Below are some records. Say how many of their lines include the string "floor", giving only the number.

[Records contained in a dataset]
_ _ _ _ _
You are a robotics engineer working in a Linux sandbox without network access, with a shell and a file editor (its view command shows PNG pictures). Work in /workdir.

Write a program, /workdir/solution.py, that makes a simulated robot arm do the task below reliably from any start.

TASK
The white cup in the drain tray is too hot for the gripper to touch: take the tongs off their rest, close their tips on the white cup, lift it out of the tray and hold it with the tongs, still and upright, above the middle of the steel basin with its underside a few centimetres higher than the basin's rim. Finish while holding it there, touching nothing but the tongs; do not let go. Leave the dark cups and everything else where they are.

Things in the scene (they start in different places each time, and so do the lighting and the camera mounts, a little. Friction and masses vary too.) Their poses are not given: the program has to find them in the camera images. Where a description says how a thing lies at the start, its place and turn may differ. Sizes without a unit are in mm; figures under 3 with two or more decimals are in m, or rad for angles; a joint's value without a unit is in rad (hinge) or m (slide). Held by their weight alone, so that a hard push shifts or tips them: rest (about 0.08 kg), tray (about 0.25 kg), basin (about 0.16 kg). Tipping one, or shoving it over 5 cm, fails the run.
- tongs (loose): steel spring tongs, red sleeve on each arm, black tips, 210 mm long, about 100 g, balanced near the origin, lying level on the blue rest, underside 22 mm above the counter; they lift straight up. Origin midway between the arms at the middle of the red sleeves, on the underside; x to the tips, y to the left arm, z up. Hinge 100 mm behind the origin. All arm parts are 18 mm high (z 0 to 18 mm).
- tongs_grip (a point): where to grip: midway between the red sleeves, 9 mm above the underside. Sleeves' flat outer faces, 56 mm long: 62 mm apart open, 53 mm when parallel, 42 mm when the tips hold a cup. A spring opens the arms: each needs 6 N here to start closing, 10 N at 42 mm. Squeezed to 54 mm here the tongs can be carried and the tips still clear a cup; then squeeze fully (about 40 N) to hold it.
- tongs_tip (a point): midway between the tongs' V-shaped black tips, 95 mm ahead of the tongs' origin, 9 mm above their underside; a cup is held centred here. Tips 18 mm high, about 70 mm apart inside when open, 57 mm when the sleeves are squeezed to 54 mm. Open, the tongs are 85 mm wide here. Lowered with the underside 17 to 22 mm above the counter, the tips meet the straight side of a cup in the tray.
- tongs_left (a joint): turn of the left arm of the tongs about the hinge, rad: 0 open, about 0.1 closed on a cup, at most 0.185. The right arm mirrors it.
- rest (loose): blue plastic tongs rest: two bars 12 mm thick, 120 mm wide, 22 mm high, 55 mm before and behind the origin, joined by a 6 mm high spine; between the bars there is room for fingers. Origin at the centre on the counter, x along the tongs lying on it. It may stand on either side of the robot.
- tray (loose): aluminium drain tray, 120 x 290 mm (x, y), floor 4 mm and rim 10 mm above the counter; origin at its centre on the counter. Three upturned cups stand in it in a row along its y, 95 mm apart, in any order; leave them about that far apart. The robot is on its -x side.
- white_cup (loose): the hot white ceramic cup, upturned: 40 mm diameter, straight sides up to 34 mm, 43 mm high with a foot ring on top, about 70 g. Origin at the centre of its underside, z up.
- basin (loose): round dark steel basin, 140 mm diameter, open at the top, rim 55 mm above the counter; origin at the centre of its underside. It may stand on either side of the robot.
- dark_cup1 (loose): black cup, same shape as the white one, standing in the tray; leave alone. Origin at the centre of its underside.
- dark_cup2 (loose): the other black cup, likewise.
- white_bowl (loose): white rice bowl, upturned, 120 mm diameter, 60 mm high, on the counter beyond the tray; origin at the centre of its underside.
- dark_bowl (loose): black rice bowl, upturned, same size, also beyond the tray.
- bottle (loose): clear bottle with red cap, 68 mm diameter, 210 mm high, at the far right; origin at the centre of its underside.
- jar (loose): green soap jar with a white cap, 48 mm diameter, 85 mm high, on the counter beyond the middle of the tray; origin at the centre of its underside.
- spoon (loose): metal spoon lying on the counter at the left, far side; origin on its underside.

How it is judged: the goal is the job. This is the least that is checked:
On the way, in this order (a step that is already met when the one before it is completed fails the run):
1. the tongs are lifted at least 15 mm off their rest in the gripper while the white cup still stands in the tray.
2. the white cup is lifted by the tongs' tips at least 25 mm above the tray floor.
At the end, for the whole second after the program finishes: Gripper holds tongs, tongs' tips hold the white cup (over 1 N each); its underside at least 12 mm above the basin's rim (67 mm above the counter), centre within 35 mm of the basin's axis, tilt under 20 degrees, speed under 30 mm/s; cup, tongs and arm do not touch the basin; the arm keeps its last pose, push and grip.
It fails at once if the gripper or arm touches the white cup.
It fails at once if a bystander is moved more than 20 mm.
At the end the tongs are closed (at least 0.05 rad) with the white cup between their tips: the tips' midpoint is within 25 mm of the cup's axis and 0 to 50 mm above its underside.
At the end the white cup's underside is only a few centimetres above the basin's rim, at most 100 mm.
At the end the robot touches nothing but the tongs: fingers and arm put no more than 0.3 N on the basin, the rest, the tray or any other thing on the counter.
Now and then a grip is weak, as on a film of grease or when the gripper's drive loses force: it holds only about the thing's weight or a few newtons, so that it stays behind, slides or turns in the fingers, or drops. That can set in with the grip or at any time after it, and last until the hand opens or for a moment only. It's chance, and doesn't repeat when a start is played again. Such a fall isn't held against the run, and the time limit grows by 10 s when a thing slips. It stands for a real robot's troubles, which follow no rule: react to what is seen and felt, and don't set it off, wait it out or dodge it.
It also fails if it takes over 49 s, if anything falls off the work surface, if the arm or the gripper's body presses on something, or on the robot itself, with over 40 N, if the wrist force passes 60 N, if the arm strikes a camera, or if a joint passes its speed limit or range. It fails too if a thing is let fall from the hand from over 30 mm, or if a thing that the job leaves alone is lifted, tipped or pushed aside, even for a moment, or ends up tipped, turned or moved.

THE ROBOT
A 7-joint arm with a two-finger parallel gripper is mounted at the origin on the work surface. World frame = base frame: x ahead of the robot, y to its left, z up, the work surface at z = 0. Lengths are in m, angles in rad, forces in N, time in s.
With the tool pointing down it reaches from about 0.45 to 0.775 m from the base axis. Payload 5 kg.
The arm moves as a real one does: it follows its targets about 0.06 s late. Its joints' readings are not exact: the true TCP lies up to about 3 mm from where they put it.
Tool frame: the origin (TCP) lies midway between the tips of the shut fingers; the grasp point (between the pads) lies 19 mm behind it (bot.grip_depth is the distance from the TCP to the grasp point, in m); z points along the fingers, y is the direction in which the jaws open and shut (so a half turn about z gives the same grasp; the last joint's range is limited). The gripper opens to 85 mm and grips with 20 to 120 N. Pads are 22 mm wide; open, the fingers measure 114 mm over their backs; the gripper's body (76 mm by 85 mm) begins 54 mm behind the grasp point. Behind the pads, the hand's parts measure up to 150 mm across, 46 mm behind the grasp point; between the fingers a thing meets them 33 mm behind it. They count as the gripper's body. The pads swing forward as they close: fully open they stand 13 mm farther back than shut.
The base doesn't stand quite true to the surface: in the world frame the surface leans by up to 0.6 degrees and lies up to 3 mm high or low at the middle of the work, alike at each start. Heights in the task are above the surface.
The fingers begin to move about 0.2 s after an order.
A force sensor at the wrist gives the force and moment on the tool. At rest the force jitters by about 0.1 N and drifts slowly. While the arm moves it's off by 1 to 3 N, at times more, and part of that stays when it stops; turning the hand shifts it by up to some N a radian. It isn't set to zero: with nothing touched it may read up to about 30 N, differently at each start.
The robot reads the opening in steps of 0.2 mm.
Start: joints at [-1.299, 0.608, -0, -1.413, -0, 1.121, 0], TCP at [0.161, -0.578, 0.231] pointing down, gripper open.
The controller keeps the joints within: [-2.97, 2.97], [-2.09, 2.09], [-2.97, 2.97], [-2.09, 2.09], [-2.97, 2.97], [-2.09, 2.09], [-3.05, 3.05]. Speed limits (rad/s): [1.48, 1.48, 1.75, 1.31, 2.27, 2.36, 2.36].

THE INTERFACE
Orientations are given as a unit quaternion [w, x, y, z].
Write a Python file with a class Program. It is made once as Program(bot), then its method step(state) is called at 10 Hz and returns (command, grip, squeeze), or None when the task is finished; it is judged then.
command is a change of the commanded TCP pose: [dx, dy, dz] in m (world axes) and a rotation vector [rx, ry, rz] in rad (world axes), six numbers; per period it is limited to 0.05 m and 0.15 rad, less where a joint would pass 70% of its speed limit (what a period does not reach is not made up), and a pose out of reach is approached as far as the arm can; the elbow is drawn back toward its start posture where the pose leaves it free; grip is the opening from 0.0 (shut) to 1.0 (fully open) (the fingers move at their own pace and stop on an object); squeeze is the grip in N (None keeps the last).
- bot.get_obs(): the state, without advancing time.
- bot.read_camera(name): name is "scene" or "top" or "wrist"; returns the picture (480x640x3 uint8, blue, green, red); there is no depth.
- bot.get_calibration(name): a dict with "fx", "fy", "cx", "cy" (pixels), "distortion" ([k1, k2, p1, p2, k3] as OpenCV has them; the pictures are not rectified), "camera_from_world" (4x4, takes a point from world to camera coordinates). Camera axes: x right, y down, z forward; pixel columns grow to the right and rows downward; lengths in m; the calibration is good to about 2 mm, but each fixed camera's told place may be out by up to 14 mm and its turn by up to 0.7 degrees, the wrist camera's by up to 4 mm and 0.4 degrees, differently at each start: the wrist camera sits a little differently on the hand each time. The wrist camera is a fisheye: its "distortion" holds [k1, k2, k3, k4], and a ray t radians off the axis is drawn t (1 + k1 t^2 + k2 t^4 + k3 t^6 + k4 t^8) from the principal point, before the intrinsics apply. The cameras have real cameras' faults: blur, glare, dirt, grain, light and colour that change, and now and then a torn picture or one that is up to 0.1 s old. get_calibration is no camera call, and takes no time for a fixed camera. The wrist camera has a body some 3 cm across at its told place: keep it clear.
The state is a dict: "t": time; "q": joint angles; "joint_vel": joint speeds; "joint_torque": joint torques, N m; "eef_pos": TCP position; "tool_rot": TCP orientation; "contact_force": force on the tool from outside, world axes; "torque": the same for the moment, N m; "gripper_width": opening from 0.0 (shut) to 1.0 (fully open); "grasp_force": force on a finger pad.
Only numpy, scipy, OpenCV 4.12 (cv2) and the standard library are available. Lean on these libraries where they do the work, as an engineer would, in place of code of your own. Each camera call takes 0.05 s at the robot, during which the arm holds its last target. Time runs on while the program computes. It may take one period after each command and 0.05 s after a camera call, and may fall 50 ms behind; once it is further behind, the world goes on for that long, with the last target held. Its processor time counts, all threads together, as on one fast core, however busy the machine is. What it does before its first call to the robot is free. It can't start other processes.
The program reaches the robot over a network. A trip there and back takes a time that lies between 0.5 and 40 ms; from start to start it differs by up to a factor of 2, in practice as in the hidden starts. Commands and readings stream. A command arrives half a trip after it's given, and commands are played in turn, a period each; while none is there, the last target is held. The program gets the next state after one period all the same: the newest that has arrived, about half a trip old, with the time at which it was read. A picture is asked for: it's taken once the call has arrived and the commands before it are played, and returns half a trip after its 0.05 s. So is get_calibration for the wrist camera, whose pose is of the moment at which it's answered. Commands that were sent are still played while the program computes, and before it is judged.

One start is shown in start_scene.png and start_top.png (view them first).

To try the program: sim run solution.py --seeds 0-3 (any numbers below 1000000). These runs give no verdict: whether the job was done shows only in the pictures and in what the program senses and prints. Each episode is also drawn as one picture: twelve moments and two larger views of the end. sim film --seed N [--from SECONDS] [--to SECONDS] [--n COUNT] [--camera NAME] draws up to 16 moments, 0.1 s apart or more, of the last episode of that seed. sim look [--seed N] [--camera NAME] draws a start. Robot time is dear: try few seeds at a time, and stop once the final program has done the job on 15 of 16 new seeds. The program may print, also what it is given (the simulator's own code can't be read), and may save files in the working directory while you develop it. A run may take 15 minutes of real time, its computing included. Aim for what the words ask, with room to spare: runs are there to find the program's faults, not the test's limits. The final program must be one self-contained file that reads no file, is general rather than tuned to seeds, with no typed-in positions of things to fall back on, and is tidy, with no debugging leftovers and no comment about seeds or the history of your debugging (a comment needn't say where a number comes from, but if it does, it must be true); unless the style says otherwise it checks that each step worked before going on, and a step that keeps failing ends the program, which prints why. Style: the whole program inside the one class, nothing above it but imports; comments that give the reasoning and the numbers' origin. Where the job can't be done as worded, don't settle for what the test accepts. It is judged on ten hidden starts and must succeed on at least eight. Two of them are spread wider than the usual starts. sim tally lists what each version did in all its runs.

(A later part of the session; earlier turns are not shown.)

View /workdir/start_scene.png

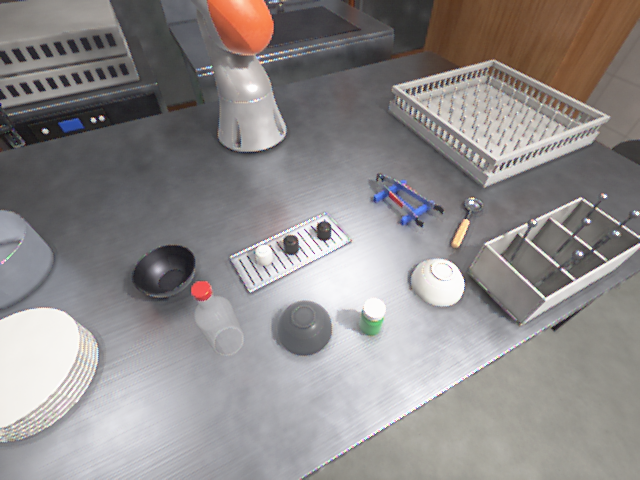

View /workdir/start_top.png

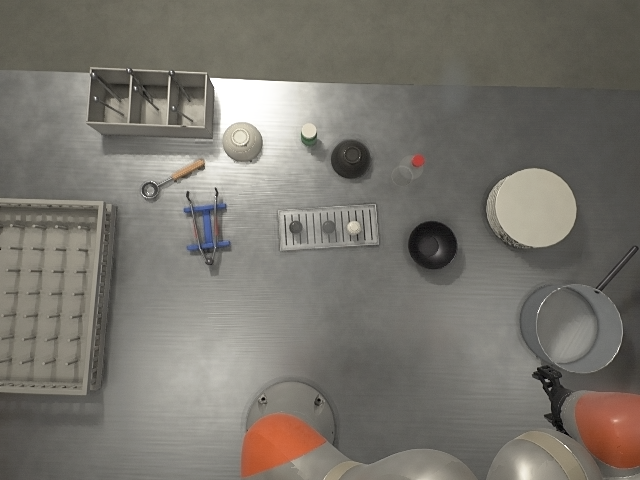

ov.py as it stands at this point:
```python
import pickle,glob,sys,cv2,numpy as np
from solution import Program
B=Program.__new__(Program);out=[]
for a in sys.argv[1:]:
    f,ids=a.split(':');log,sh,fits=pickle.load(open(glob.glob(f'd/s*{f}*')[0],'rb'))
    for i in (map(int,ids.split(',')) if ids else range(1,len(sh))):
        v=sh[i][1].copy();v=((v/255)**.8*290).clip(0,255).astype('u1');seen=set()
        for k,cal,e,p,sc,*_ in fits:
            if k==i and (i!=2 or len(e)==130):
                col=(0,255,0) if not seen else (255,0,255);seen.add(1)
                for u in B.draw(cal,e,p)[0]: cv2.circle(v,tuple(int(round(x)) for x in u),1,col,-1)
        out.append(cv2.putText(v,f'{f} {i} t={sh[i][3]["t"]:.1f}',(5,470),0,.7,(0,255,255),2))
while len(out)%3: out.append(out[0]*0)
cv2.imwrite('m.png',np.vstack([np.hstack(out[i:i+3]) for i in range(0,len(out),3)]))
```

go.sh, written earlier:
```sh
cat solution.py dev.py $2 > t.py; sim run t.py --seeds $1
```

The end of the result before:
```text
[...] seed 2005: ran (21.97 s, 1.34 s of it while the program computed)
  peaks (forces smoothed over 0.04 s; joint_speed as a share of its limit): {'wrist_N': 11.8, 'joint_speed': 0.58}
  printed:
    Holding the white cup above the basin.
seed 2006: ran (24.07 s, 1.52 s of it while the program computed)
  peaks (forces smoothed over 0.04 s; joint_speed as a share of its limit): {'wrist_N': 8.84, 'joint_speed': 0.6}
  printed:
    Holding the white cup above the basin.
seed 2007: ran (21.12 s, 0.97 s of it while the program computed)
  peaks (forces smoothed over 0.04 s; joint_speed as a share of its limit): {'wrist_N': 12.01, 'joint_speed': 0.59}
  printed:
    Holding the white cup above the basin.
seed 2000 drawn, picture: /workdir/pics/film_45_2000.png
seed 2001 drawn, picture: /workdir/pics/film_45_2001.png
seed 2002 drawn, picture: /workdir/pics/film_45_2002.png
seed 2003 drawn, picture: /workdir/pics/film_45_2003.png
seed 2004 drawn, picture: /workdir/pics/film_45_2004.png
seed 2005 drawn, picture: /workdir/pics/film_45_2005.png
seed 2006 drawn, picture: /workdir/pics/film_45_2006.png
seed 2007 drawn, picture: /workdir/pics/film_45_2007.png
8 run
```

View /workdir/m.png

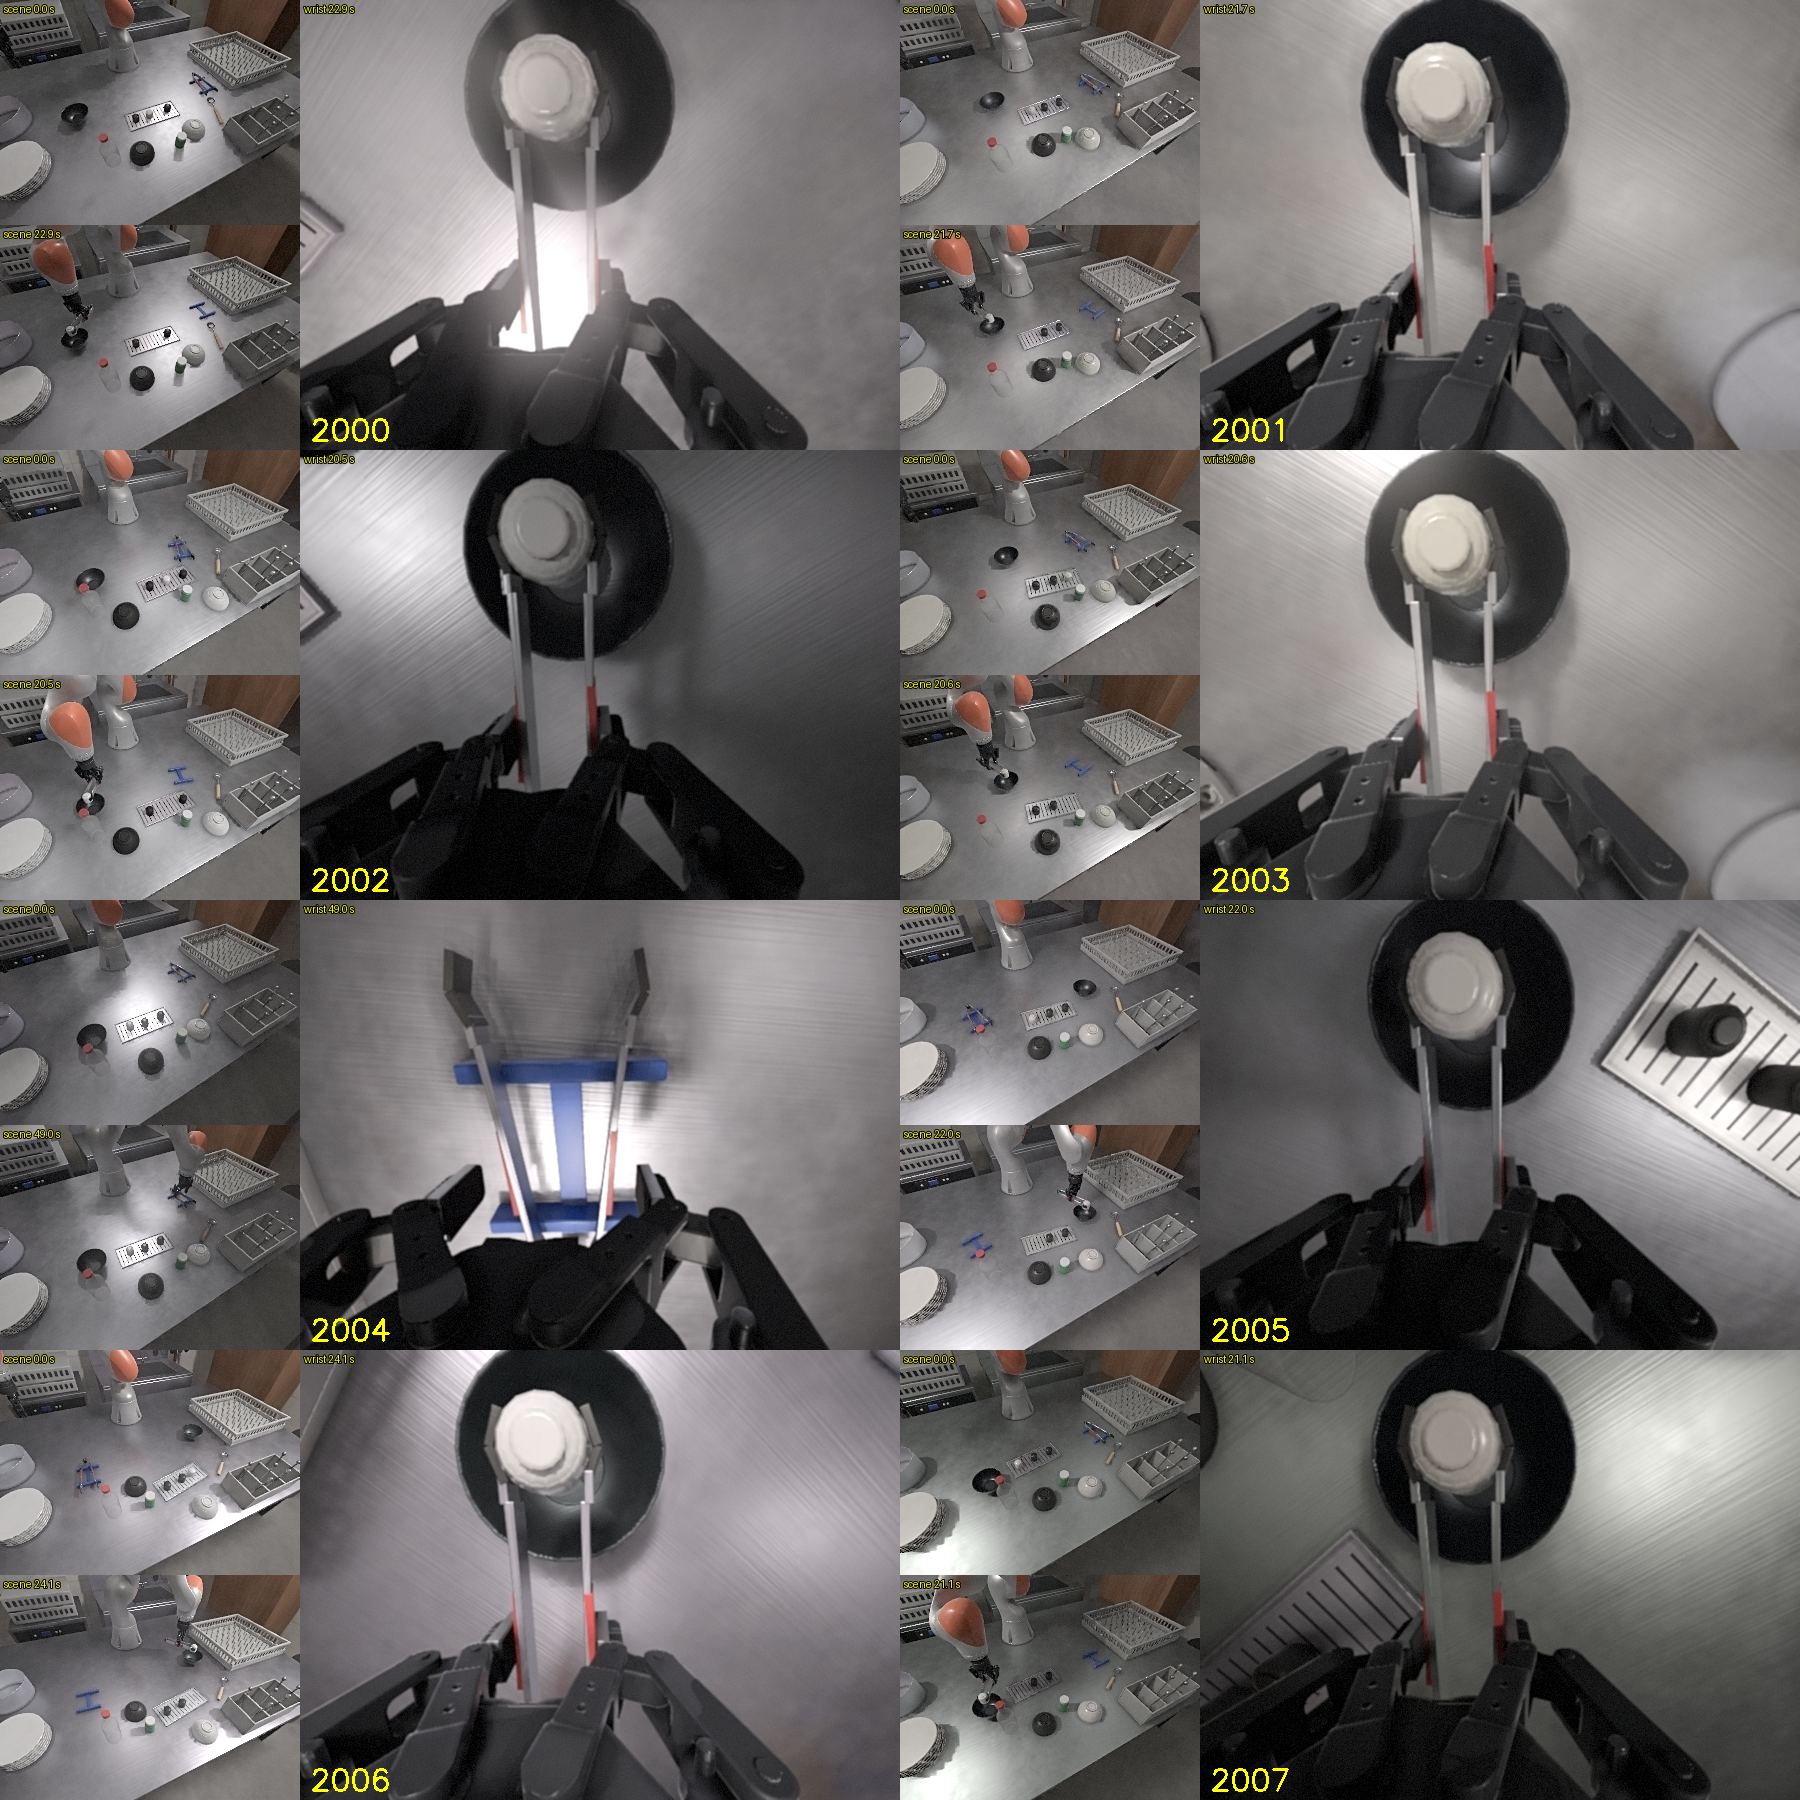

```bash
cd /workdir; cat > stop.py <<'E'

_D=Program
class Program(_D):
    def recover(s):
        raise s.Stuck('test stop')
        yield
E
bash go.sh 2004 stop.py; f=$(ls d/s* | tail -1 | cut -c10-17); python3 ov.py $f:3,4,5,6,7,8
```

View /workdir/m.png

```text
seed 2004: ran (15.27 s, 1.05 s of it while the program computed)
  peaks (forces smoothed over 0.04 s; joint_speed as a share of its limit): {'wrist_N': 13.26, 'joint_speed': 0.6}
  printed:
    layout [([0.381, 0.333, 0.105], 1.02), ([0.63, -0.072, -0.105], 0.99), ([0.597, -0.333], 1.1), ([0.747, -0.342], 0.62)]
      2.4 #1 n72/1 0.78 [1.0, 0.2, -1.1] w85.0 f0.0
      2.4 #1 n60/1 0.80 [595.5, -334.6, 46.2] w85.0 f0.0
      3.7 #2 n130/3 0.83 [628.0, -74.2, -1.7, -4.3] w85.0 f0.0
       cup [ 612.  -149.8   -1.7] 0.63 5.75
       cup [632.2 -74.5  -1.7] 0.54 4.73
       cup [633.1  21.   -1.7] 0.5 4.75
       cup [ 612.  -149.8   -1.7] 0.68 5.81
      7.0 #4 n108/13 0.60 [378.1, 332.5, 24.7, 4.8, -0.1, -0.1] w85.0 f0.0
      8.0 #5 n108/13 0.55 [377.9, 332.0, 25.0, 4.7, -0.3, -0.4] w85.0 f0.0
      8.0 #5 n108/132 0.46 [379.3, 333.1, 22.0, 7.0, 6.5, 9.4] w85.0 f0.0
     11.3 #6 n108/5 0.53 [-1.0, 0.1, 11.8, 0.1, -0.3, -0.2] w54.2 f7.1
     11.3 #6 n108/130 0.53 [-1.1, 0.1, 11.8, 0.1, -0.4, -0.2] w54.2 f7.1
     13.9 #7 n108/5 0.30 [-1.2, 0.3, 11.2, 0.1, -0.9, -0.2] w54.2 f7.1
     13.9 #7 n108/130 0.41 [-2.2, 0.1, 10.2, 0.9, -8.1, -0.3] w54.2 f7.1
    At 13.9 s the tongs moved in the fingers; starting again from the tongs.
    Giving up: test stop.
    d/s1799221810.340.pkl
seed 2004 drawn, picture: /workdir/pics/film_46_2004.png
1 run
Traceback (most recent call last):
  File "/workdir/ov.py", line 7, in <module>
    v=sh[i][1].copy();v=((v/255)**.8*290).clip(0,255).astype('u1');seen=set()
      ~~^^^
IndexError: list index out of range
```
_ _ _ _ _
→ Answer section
2